FC Dallas: 2007 Season Preview

(As you can guess, I'm getting excited about images and such.)

MLSnet.com: 2006 Season Wrap
MLSnet.com: Big Questions after '06
My Thoughts on FC Dallas' '06 (Know my biases)

2006-07 Off-Season Changes
New England Soccer News’ Roster Updates for most roster changes

FC Dallas roster from MLSnet.com

And now, the Future...

Key Men
Kenny Cooper - While he’s not alone, Cooper counts as “the other threat.” It’s crucial that he has a good second year in order to keep defenses from piling on Ruiz. He’ll have help here - Roberto Mina, Dominic Oduro, Arturo Alvarez, and perhaps even new-guy Carlos Toja - but he even helps them improve. The point is, two big-threat options are always better than one.

Ramon Nunez - He griped about being yanked from the deciding game against the Rapids last season. This year, he’s being given more responsibility than ever for running Dallas’ offense. It’s not yet clear what this means, but there’s some potential for a situation in which Dallas’ fortunes match those of Nunez.

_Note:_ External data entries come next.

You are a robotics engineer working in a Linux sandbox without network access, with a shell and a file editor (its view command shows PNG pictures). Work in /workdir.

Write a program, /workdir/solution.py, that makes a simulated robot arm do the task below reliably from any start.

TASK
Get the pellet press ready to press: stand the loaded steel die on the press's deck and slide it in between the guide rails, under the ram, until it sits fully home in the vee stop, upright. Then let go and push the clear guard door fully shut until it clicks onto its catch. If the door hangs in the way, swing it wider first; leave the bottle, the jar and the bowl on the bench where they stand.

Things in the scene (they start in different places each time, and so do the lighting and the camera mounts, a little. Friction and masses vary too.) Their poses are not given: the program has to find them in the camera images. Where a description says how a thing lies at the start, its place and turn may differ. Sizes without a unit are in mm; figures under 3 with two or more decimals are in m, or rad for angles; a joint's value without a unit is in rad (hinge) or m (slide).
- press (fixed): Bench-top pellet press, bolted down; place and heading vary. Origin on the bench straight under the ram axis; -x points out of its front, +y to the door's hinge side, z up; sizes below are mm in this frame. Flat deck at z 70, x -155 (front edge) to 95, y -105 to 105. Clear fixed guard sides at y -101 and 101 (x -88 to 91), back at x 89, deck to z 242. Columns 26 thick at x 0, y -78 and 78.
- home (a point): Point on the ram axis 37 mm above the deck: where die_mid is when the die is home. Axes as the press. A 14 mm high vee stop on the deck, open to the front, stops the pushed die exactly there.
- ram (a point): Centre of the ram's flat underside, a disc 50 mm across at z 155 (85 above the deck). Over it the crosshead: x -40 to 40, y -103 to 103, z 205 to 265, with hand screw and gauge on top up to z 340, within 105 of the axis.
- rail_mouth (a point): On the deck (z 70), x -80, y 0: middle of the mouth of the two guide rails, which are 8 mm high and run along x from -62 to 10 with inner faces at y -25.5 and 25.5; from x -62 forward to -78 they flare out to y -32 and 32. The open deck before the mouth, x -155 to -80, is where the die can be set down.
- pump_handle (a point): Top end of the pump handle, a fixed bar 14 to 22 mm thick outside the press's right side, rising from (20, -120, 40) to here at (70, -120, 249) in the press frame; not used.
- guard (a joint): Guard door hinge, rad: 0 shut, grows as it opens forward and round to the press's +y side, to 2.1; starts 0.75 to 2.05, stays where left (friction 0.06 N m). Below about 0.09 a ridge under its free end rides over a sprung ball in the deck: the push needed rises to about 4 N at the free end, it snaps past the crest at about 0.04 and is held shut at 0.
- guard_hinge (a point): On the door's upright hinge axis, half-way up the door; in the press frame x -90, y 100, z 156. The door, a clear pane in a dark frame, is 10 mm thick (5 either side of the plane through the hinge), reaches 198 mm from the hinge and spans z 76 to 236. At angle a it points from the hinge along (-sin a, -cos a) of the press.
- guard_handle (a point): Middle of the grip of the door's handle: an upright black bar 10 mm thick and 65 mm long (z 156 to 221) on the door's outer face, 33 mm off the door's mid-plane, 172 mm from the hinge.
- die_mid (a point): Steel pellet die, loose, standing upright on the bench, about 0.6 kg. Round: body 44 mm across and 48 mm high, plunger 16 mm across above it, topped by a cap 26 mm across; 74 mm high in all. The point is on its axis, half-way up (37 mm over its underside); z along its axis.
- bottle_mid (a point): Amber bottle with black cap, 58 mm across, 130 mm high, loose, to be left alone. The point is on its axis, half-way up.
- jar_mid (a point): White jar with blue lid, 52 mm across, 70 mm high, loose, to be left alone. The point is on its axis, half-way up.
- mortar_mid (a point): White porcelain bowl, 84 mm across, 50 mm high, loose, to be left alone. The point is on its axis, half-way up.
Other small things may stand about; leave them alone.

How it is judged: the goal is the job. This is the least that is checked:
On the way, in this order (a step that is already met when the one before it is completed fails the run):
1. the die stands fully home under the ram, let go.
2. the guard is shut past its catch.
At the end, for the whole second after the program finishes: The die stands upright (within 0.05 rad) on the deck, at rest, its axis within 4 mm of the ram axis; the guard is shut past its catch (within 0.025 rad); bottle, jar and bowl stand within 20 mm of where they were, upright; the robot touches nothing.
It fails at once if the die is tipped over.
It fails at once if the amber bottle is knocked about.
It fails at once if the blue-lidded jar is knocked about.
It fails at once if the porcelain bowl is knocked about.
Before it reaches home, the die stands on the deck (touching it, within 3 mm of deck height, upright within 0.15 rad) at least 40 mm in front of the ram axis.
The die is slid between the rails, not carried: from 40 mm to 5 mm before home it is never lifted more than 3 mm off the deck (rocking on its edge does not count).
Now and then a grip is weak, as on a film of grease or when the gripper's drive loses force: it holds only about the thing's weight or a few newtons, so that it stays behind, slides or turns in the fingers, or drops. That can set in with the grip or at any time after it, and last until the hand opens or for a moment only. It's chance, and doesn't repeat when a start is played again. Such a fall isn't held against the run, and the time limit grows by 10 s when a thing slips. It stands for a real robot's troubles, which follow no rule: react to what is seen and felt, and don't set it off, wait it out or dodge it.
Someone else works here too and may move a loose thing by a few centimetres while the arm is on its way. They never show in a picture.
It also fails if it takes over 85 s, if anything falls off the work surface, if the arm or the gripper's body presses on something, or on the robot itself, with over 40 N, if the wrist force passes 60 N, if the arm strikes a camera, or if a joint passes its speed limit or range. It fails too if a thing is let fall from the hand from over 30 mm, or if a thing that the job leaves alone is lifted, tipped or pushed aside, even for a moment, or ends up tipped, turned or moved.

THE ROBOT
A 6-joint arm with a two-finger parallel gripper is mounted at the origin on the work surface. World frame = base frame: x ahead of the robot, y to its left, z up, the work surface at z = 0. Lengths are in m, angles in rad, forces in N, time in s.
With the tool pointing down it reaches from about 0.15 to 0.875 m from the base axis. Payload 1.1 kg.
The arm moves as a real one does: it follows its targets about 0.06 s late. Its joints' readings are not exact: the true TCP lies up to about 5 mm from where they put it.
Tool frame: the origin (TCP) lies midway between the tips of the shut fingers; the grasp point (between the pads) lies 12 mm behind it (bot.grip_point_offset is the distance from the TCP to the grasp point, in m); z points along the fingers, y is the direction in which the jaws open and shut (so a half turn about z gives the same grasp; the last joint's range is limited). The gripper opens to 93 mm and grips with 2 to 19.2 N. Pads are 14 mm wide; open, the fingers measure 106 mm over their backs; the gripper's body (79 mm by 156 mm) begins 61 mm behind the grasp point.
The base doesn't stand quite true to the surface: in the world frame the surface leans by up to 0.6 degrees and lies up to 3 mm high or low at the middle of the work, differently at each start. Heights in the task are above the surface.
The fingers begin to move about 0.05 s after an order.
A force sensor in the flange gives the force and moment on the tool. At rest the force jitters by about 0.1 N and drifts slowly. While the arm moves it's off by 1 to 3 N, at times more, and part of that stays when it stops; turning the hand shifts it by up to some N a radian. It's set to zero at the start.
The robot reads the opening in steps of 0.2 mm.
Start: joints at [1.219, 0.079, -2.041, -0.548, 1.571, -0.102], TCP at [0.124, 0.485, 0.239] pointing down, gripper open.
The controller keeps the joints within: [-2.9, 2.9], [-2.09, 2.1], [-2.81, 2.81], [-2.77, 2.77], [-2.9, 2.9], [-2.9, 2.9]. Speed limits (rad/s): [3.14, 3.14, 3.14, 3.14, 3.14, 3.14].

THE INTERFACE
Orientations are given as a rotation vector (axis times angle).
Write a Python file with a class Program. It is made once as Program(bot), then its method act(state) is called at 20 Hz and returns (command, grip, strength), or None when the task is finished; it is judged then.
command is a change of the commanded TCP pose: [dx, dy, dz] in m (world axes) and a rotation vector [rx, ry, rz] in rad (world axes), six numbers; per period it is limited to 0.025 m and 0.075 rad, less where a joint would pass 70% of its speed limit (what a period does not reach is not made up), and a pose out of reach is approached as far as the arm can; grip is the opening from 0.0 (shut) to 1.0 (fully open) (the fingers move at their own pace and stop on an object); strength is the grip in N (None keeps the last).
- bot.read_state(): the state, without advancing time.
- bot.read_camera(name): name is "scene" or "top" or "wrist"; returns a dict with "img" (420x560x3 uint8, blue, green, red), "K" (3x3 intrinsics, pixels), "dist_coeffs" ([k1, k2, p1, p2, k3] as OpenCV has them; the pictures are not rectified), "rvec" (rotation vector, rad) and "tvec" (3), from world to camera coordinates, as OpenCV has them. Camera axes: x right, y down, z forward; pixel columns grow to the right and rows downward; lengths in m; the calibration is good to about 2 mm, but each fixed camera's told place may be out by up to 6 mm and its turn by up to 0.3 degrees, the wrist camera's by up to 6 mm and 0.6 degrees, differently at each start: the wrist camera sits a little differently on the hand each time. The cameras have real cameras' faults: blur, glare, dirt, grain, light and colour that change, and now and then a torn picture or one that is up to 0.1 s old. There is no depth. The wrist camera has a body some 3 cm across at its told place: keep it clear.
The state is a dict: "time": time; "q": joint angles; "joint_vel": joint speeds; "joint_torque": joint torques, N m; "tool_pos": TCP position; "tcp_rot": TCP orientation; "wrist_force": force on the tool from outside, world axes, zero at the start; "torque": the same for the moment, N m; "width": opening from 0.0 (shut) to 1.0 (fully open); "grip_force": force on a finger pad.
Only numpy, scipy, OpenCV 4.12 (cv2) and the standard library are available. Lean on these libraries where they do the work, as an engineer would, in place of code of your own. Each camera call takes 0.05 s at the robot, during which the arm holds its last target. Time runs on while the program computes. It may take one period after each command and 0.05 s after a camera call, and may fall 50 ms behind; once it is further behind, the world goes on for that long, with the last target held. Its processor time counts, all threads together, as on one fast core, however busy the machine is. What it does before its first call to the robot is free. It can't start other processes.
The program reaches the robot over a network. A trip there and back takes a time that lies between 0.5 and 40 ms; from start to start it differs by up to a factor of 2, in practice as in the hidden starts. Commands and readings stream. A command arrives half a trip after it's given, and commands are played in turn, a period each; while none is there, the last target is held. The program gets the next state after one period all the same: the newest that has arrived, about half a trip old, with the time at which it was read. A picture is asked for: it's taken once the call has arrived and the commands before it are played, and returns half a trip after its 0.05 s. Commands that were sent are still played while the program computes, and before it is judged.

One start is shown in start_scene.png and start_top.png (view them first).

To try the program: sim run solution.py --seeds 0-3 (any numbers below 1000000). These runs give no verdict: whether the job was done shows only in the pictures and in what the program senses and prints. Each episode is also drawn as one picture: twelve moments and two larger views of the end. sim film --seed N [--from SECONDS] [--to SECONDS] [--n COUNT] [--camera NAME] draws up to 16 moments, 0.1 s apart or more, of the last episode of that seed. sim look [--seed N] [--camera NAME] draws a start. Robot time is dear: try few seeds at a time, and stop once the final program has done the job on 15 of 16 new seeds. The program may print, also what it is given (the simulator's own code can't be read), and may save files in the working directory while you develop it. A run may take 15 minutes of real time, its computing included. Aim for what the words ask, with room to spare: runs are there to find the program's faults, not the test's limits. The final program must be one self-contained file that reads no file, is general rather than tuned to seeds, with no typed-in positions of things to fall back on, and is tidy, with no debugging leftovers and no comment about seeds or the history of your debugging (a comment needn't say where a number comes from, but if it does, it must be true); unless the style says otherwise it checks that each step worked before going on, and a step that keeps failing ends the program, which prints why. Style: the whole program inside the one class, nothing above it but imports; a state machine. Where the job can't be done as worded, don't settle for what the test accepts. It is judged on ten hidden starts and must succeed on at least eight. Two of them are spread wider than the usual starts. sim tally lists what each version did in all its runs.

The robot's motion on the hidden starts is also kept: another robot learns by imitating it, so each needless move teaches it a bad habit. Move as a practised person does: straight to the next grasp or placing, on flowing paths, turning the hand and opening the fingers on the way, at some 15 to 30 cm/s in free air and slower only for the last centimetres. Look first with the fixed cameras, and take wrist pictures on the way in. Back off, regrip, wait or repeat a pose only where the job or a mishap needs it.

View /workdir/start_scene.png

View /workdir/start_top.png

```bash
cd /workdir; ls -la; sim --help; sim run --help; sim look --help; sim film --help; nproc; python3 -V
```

Dario Sala - It’s amazing this grizzled veteran (don't mind his bio photo; he is grizzled) signed on for another season of getting shelled behind one of the greenest defenses in the league. Sala managed some remarkably athletic saves last year and he's not nearly old as he looks, so is a repeat possible?

Carlos Ruiz - He’s kind of automatic here. I can’t think of a better forward in MLS. Seriously.

Additional Assets
Subs That Count - Say what you will about departed coach Colin Clarke, but he did assemble one of the league’s more varied attacks. Dallas can give a lot of looks, from dribblers like Alvarez, Nunez, and Mina, to a darting speedster like Oduro, to a big slab like Cooper. That they can dramatically change their attacking approach mid-game counts for something.

Green team.... - Look at that roster again and check out who has the longest tenure on the team: yep, Bobby Rhine. And he almost doesn’t count because he spent, oh, six of his eight years in MLS at another position. Ruiz comes in next with five years’ experience, a couple fourth-year players follow (Alvarez, Chris Gbandi), but from there you’ve got a lot of twos, ones, and not a few zeros. Since not a lot of these guys are imported “pseudo-rookies” (there’s Sala, Serioux; I wouldn’t count Cooper) you’re looking at a serious dearth of professional experience. Ouch.

...Even Greener Defense - In his fourth-year, Chris Gbandi stands out as the wise, old head of Dallas’ field defense. He’ll be leading a line of very green guys - Drew Moor, Clarence “Lucky” Goodson, Alex Yi (who, I think, rates highest in this bunch), and the converted Rhine - which makes one think that the tradition of surrendering untimely goals established in 2006 will continue into the new season.

The Past - Face it: the words “Dallas” and “winners” don’t often come in the same sentence unless the latter word refers to someone else. The long history of flattering to deceive, of general mediocrity, will take some doing to overcome. The amazing thing: 2006 was the best year in club history. Why doesn’t it feel that way?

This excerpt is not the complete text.